For most of human history, the idea that machines would evolve to the point that they would assist humans in decision-making was the stuff of science fiction. Science fiction writers have long been of two minds about what might happen to humans if machines could actually “think.” One vision was decidedly Utopian. Machines helped humans solve problems beyond their ability to resolve, and partnered with humans to carry out the run-of-the-mill, mundane work humans perform, freeing us to pursue higher callings.

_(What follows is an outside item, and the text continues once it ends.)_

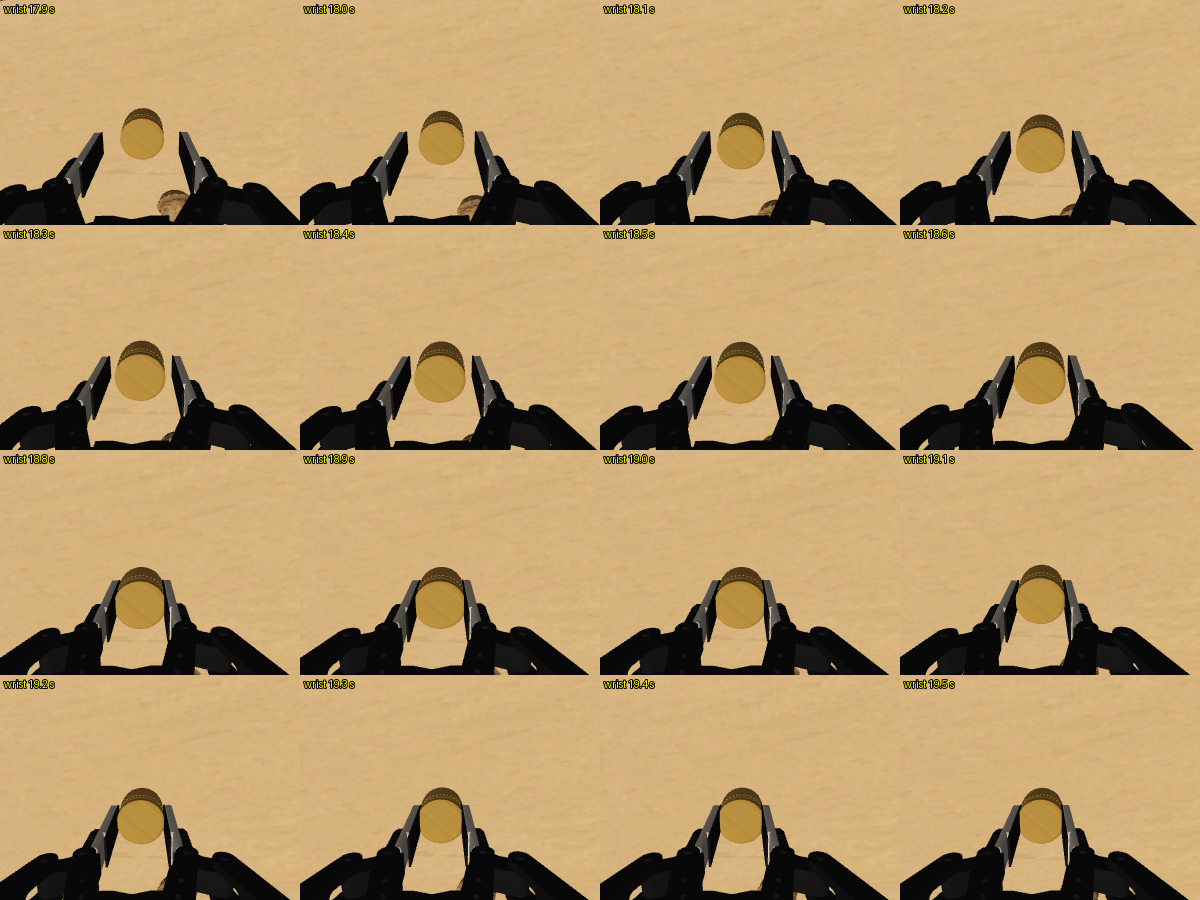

To a large extent, that vision is being realized. Driverless cars are tested on our roads today. Autopilot devices fly the planes we travel on across continents. Surgical robots perform operations too delicate for human hands. High-speed computers make stock and commodity trading decisions in microseconds, by-passing the delay of human intervention. And, as forecasted, industrial robots now perform much of the routinized, assembly-line work that marked the Industrial Revolution.
The growing dominance of robots in the manufacturing sector, which has caused enormous economic dislocation and triggered the erosion of our middle class, also feeds into the darker vision of the potential competition between machines and humans. Perhaps the best science fiction expresses the dystopian view that, at some point, autonomously thinking machines will turn on humans and pose an existential threat to the human race. Indeed, more than a few artificial intelligence experts, including Stephen Hawkins and Elon Musk, worry that that point is not long off, even though no one would contend that today’s machines have reached a level of beyond-human-intelligence, or “singularity,” that poses that sort of risk.